Irmão Bruno: O Oficio Divino das
Comunidades não cuidou apenas dos aspectos ecumênicos, mas incorporou elementos
que se referem ao macro-ecumenismo, como por exemplo, preces de outras
tradições e religiões.
— De fato, no Oficio Divino das
Comunidades os elementos ecumênicos se fazem presentes: a oração do Senhor em
versão ecumênica, o sentido cristológico, trinitário e bíblico da oração, a
inclusão de hinos de outras tradições cristãs e denominações, o cuidado e a
opção pela linguagem inclusiva e popular. O irmão Bruno volta a atenção para o
aspecto macro-ecumênico, também chamado hoje de “inter-religioso”. O Oficio
Divino das Comunidades incorpora elementos religiosos de outras tradições; basta
tomarmos como exemplo os ofícios para circunstâncias especiais, quando, diante
de situações de fronteira e de limite, falam menos as diferenças e mais a busca
pela vida, pela paz e pela sobrevivência. Tudo isso depõe a favor do Oficio
Divino das Comunidades como oração de todos(as) e aberta a todos(as).
RL:
A tradição monástica contribuiu para a liturgia do Oficio Divino das
Comunidades? Como?
As comunidades monásticas foram
guardiãs desta tradição da Igreja ao longo dos séculos e mantiveram a forma
mais primitiva da oração comunitária. O Oficio Divino das Comunidades não
propõe ao povo todos os ofícios dos monges, mas as duas horas principais, como
acontecia nas comunidades eclesiais dos primeiros séculos.
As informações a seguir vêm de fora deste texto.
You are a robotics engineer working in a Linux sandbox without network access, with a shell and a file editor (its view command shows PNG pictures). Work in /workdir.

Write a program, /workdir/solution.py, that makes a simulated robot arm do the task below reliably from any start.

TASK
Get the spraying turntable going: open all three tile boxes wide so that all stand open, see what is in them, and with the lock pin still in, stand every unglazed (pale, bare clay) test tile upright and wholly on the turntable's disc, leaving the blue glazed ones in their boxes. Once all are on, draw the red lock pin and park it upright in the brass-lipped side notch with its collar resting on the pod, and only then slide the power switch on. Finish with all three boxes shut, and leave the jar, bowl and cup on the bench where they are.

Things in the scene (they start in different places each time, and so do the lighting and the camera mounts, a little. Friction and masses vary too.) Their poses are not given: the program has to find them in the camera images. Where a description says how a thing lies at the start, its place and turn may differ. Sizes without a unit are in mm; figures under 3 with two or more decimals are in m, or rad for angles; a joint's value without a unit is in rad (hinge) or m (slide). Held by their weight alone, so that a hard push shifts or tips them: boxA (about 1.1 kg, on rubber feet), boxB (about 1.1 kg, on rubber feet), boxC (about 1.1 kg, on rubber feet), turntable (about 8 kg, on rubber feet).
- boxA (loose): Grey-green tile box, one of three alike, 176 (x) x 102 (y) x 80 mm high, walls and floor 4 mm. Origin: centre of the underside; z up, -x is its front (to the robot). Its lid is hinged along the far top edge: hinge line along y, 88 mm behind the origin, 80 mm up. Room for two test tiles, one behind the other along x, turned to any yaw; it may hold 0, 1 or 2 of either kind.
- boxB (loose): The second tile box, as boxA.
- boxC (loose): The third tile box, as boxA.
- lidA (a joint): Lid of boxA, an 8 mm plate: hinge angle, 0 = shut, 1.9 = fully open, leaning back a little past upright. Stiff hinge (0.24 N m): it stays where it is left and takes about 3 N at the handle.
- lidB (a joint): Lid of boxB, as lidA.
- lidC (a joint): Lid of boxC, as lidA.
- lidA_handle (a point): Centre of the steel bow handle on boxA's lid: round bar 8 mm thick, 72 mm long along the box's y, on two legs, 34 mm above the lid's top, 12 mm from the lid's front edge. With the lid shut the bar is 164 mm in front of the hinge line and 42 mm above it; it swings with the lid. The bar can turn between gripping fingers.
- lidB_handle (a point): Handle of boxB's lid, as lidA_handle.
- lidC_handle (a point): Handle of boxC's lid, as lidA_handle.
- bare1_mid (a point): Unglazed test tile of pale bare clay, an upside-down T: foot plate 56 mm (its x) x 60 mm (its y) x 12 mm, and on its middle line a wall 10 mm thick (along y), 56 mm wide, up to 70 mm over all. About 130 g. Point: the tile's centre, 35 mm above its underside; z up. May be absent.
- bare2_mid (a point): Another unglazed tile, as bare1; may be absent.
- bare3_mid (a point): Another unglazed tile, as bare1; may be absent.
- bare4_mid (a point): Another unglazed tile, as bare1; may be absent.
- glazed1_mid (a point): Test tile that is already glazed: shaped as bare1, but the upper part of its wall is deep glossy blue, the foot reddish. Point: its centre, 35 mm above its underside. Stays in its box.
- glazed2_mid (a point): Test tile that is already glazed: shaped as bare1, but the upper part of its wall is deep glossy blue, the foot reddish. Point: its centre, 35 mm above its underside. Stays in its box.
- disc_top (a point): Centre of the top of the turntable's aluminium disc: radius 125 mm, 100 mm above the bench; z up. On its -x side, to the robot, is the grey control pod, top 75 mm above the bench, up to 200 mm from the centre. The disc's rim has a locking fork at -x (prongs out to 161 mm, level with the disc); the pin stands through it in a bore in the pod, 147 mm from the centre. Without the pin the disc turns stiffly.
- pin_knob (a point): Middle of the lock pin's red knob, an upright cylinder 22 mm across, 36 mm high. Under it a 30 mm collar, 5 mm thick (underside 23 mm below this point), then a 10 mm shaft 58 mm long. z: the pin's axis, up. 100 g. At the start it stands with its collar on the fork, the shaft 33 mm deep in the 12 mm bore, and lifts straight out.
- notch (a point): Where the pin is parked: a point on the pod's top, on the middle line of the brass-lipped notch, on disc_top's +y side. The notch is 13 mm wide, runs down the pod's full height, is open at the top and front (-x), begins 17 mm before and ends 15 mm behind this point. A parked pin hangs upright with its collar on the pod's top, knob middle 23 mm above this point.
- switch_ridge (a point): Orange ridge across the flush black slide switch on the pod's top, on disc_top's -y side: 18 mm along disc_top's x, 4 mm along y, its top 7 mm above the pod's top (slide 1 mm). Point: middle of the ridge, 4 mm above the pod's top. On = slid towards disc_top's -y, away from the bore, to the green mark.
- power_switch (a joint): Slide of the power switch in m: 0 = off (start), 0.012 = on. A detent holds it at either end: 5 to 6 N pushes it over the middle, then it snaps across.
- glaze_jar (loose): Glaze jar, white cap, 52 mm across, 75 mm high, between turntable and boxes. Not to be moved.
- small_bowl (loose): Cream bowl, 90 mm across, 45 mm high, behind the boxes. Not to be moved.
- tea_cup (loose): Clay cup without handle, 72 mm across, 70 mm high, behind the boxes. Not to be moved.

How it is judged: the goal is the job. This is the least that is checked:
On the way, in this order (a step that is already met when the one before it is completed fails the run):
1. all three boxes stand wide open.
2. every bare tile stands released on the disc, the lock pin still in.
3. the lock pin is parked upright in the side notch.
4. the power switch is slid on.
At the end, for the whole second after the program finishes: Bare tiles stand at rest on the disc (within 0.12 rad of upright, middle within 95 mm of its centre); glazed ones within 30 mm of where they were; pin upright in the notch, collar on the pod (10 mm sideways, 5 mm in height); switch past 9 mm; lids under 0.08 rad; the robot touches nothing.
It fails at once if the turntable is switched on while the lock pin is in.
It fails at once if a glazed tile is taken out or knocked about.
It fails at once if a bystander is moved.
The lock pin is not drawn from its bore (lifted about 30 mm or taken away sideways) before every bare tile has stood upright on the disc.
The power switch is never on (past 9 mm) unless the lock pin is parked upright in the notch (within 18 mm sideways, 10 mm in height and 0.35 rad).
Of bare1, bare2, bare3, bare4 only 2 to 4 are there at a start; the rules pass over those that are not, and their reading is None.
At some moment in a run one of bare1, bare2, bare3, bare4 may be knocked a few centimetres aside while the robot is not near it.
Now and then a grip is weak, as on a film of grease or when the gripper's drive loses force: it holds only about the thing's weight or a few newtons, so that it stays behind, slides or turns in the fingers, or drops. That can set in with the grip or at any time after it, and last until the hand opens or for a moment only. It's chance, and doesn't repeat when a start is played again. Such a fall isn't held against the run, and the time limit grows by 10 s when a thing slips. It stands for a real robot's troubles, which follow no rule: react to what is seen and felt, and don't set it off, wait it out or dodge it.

— O Irmão Bruno nos remete aos
primórdios dos ofícios da Igreja: os ofícios monásticos e os ofícios de
catedral. Os primeiros, com suas diversas horas, organizados para as
comunidades de homens e mulheres com a vida dedicada e consagrada à oração. A
segunda forma, os ofícios de catedral ou de paróquia, eram especialmente
marcada pela oração da manhã e da tarde, com a presença de todo o povo de Deus:
famílias, jovens e crianças, também os monges e monjas, presbíteros e bispo...
Infelizmente, o segundo modelo praticamente se perdeu na Igreja ocidental, mas
está renascendo com iniciativas como as de Taizé, desde o movimento litúrgico,
e a Liturgia das Horas do Concílio Vaticano II, que em nossas comunidades chega
na forma do Oficio Divino das Comunidades, onde o povo toma parte na oração em
momentos especiais do dia, do ano litúrgico e de circunstâncias especiais.